Conversations That Stayed With Us
The team lost count of the parents who came over quietly with some version of the same thing on their mind. "I should have started earlier." "My son understands but won't speak." "My daughter is afraid of being corrected."
That last one is the sentence that kept replaying.
Over and over throughout the month, the same story surfaced. Young Haitian Americans who want to speak Kreyòl but feel like they can't. Not because they don't love Haiti.
Not because they lack the ability. Because the moment they try, someone laughs. Someone corrects their grammar in front of the room. Someone tells them their Kreyòl "isn't real Kreyòl." And then we wonder why they switch to English the moment they sense judgment.
That part of Haitian Heritage Month deserves to be said out loud, even if it's uncomfortable.
Why Heritage Learners Matter
A community can't claim to love its language and then shame the people trying to learn it. Heritage learners aren't weak speakers.
They're speakers who were raised in a country where Kreyòl wasn't given space, carrying whole identities across two or three languages at once. They deserve patience, real teachers, and a community that opens the door instead of closing it.
The expo confirmed the need. The Haitian parade on May 17 confirmed it again. The energy, the families along the route, the kids in their colors — the culture is alive. Young people want in. The door needs to stay open.

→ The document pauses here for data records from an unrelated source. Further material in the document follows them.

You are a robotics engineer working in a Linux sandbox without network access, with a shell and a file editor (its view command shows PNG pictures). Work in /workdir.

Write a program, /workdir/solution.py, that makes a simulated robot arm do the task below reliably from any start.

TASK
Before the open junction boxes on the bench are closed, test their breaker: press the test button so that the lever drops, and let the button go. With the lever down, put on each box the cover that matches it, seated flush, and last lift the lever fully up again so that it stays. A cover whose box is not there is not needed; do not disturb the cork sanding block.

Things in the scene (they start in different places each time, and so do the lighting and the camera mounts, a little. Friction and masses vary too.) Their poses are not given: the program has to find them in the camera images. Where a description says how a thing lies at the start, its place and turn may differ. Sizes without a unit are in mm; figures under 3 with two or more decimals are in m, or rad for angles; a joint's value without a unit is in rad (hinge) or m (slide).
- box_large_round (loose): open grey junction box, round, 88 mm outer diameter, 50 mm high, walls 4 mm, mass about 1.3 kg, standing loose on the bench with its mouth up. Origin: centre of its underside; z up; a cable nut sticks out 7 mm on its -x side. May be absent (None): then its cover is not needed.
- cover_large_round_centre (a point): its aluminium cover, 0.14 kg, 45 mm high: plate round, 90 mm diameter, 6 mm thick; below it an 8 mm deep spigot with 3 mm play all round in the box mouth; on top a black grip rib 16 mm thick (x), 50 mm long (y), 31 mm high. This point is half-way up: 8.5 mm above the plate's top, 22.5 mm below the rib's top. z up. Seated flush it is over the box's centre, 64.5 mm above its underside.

How Creole Solutions Is Responding
This is why Creole Solutions is committing more of its work to heritage learners. Books that meet them where they are. Stories that reflect life between two cultures.
Learning tools that let them practice without fear. Spaces where mistakes are part of learning, not proof of failure.
More Than a Heritage Month

This past Friday, the Creole Solutions team joined a panel following the screening of Heroes of the Massacre River, a conversation about history, memory, and what it costs to tell the truth about who we are.
Language kept coming up. A people who lose their language lose access to their own story. And shame is one of the ways languages die.
The month isn't over. On Wednesday, May 27, Creole Solutions will be part of a panel hosted by Localization Today and Multilingual Media titled "Beyond Borders: Haitian Identity, Diaspora & the Power of Cultural Narratives." They'll be bringing this conversation with them.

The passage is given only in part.